When Study 329 was published, Keller was chair of the Department of Psychiatry and Human Behavior, a position he had held since 1989. By the time Keller stepped down as chair in 2009, he had come under fire for failing to disclose consulting payments from GSK and Pfizer, The Herald previously reported.


Then-Provost David Kertzer ’69 P’95 P’98 told The Herald at the time that Keller’s resignation was not related to the Paxil controversy or the Grassley investigation.


In 2011, Jureidini and McHenry wrote a letter to the University, asking administrators to write to the journal that published the original paper and support its retraction.


The University at first cited confidentiality concerns, but after Jureidini and McHenry clarified they were not seeking any information, the University subsequently notified them that it would not write to the journal. The University’s reference to confidentiality rules — both at the time and when asked for comment since — is “a red herring,” McHenry said, adding that the policy itself is not objectionable but it “is wrong is when they try to use that to escape responsibility.”


Marisa Quinn, then-vice president for public affairs and University relations, wrote in an email to The Herald in 2013 that “a thorough and impartial review” of Study 329 took place.

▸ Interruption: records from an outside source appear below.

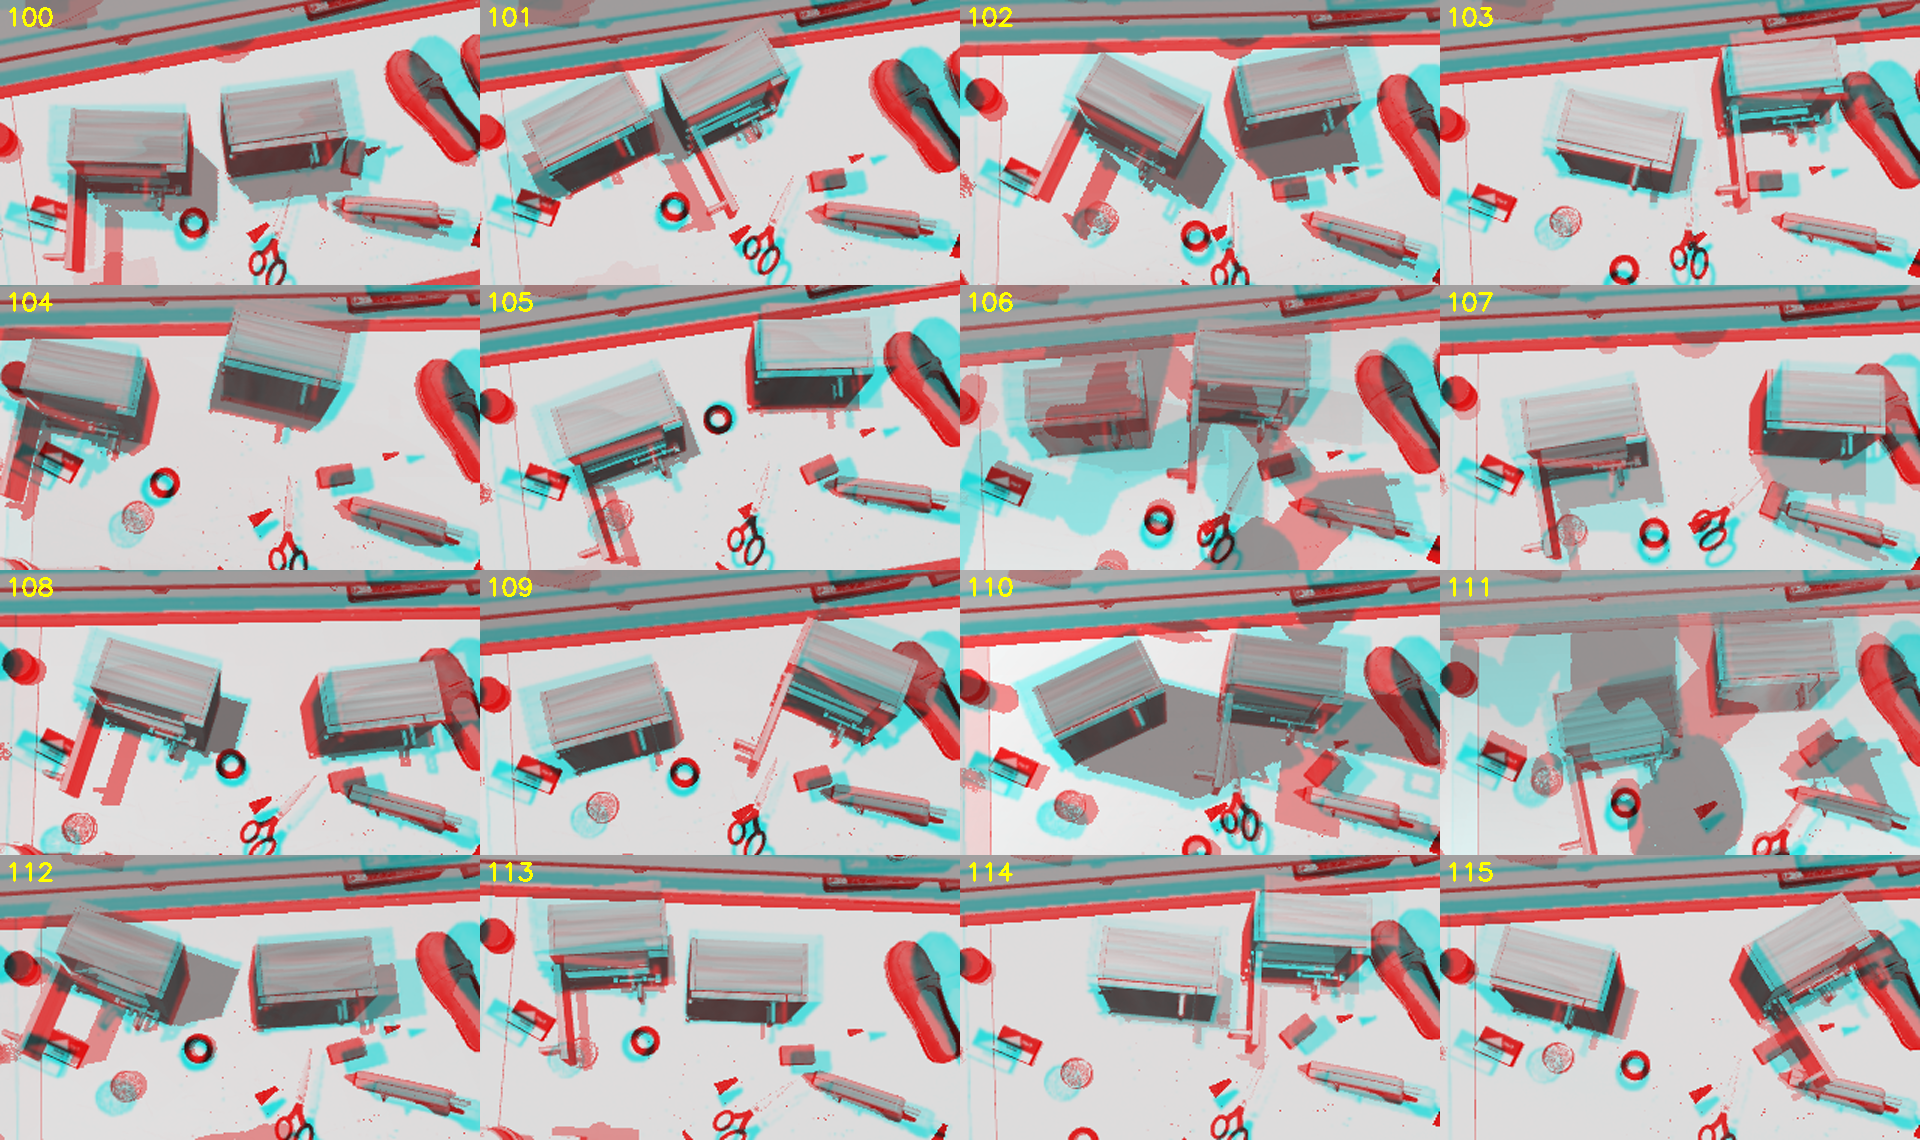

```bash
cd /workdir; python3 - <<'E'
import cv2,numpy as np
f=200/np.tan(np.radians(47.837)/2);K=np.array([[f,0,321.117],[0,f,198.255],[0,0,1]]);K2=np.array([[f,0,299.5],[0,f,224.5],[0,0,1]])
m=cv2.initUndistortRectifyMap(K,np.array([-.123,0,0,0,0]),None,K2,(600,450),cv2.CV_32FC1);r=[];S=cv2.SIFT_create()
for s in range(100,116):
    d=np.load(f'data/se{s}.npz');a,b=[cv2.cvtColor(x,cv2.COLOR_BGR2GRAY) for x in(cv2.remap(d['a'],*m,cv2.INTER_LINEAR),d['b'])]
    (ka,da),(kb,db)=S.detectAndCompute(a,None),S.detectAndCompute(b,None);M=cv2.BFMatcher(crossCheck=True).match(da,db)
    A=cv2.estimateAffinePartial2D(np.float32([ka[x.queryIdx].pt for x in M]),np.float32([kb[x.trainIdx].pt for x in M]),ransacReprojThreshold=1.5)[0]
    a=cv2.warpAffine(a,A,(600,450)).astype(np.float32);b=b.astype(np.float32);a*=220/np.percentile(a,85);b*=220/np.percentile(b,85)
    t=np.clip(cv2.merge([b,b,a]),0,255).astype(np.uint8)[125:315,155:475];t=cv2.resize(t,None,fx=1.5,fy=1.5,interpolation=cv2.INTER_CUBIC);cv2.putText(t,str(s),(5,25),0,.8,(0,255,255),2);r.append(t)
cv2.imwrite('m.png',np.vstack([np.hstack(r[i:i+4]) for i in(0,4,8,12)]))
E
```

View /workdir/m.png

But in all subsequent responses to questions about Study 329, Quinn and Vice President for Communications Cass Cliatt declined to comment on whether the University has reviewed Keller’s research, citing the need for confidentiality in all individual cases.


Roy Poses ’74 MD ’78, clinical associate professor of medicine and president at the Foundation for Integrity and Responsibility in Medicine, said he understands the need for confidentiality but urged the University to make a statement now that any investigation would presumably have concluded.


“Nobody at Brown has responded in a substantive way,” Poses said. “I’ve never seen anyone dealing with the specifics.”


The University is “an enabler” of the study being published in Keller’s name, McHenry said, and several sources suggested the University’s silence can be attributed to its desire to protect its reputation.


The University received money from GSK during the years Study 329 was ongoing, according to a 2006 deposition of Keller.


“Brown always has adhered strictly to all issues of scientific integrity and compliance with conflict of interest policies laid out by the federal government,” Cliatt wrote, adding that the University takes these types of concerns seriously.


Moving forward


The reanalysis is not only significant in regard to the history of Study 329, or the study’s possible retraction, multiple sources said.


“It’s really not about Study 329,” Nardo said. “It’s about integrity in research.”


Nardo added that he is dismayed by the role of advertising in psychiatry. “It’s fine for them to do it with toothpaste, but not with our medicines. They’re too dangerous,” he said.


Jureidini said he and his colleagues hope the reanalysis demonstrates the importance of data being public. Without viewing the data of each individual, it is impossible to be confident in the conclusions papers draw about benefits and harms, he said. The reanalysis shows that companies commissioning their own studies does not work, he added.


As the first Restoring Invisible and Abandoned Trials initiative study published, the reanalysis of Study 329 is “just the tip of the iceberg,” McHenry said, with numerous other studies listed in the BMJ document as ones that should be reanalyzed.


“What we’re basically saying to the manufacturers is, ‘If you’re not right, we’re gonna come back at you,’” Nardo said.